Molly and Micky dropped their bodies lower on the shiny, cold floor.
“What, tell you so that you can get whatever you want in the human world? We’d be crazy to tell you,” Molly snarled.
“You can beat us up all you like,” Micky squeaked. “We aren’t going to tell you.”
“Perhaps I can morph into you and get the secret that way,” said Miss Hunroe sinisterly.
“Please do,” bluffed Molly. “You wouldn’t dare. That would be the end of you, you old goat.” She stared with hatred into Miss Hunroe’s eyes, wishing that she could hypnotize her. Miss Hunroe stared back, her eyes mean and cold.
“I look forward to ridding the world of people like you, Miss Moon,” she said nastily. “You have no idea how wonderful the world is going to be when I have my way. You have no idea! There will be hurricanes and droughts, and disease will cull. And people like you all over the world, millions and millions of you, will die. And what an empty paradise the world will then be! With only the chosen few left to enjoy it, it will be heaven!”
Molly stiffened. Miss Hunroe’s words were cruel and mad, but she made her predictions with a horrible certainty.
“Leave zem to me,” said Miss Oakkton, baring her knife sharp incisors. “A little torture will do ze trick.”

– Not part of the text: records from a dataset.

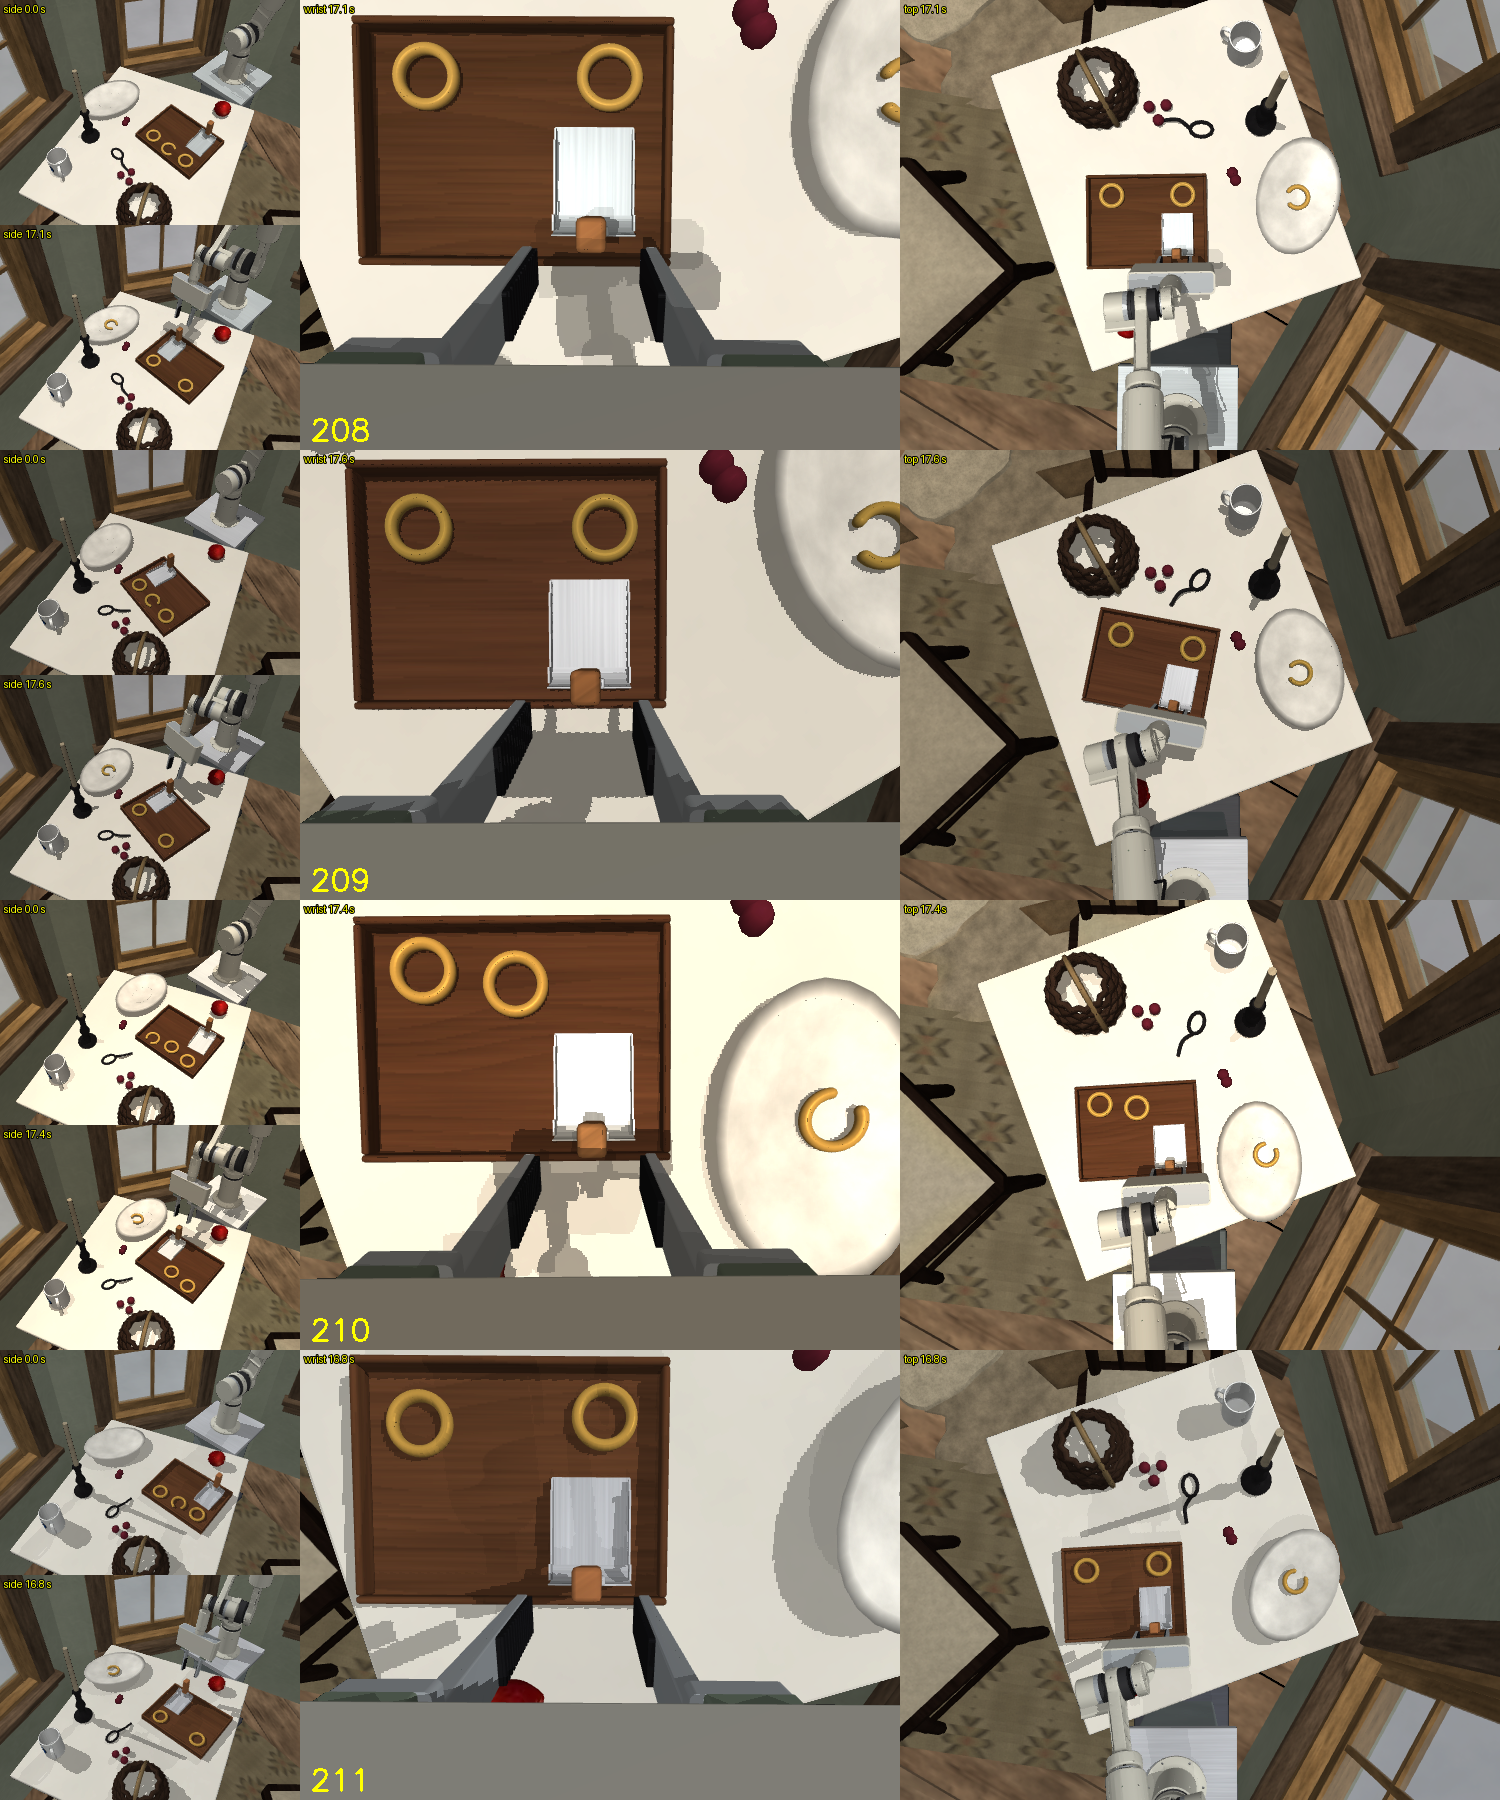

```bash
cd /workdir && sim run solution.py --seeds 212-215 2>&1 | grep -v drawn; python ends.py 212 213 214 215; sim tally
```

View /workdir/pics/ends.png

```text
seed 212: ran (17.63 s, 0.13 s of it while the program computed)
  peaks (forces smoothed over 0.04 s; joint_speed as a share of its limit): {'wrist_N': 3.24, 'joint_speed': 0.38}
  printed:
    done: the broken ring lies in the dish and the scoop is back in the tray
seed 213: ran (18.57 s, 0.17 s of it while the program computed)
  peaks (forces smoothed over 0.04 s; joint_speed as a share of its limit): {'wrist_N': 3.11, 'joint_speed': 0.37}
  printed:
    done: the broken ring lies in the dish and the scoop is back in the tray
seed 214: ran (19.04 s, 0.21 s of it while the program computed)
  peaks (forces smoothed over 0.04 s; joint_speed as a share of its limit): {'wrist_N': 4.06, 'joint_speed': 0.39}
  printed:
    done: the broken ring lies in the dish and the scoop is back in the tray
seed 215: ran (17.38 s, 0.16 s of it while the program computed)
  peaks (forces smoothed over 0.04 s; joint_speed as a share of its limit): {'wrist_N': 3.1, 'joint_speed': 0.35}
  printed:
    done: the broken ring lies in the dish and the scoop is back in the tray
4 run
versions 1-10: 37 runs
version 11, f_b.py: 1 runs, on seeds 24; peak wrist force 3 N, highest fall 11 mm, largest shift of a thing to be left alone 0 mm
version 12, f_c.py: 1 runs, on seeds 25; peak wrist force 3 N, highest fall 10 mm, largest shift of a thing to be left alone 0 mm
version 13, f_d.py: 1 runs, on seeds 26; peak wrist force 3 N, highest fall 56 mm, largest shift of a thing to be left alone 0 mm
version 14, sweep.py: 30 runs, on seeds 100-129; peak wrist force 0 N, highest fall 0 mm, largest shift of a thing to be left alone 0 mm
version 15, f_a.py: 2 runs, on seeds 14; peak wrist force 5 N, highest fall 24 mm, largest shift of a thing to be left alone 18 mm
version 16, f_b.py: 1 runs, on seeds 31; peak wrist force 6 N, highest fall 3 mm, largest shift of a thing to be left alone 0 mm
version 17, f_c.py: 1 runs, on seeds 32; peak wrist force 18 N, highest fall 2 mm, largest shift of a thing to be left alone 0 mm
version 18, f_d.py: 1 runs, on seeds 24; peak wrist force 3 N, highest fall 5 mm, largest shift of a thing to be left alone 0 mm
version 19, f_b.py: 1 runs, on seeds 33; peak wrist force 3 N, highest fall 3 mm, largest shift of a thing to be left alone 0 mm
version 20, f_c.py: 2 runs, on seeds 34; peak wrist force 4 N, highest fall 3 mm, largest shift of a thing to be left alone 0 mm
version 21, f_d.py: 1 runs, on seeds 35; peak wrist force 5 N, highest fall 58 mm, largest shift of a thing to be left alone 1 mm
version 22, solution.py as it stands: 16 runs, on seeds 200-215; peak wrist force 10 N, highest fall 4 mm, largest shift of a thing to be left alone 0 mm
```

Suddenly there was a noise from above. All the rats looked up and froze. A dog had wedged its nose under the side of the drain cover and was now wrenching off the grille. All of a sudden, lots of light poured into the sewer. A Jack Russell stuck its pointy brown-and-white face down into the gutter. To all the rats he was a monster, a huge killer monster with a nightmare mouth. His growl chilled them to the core. His growl meant death.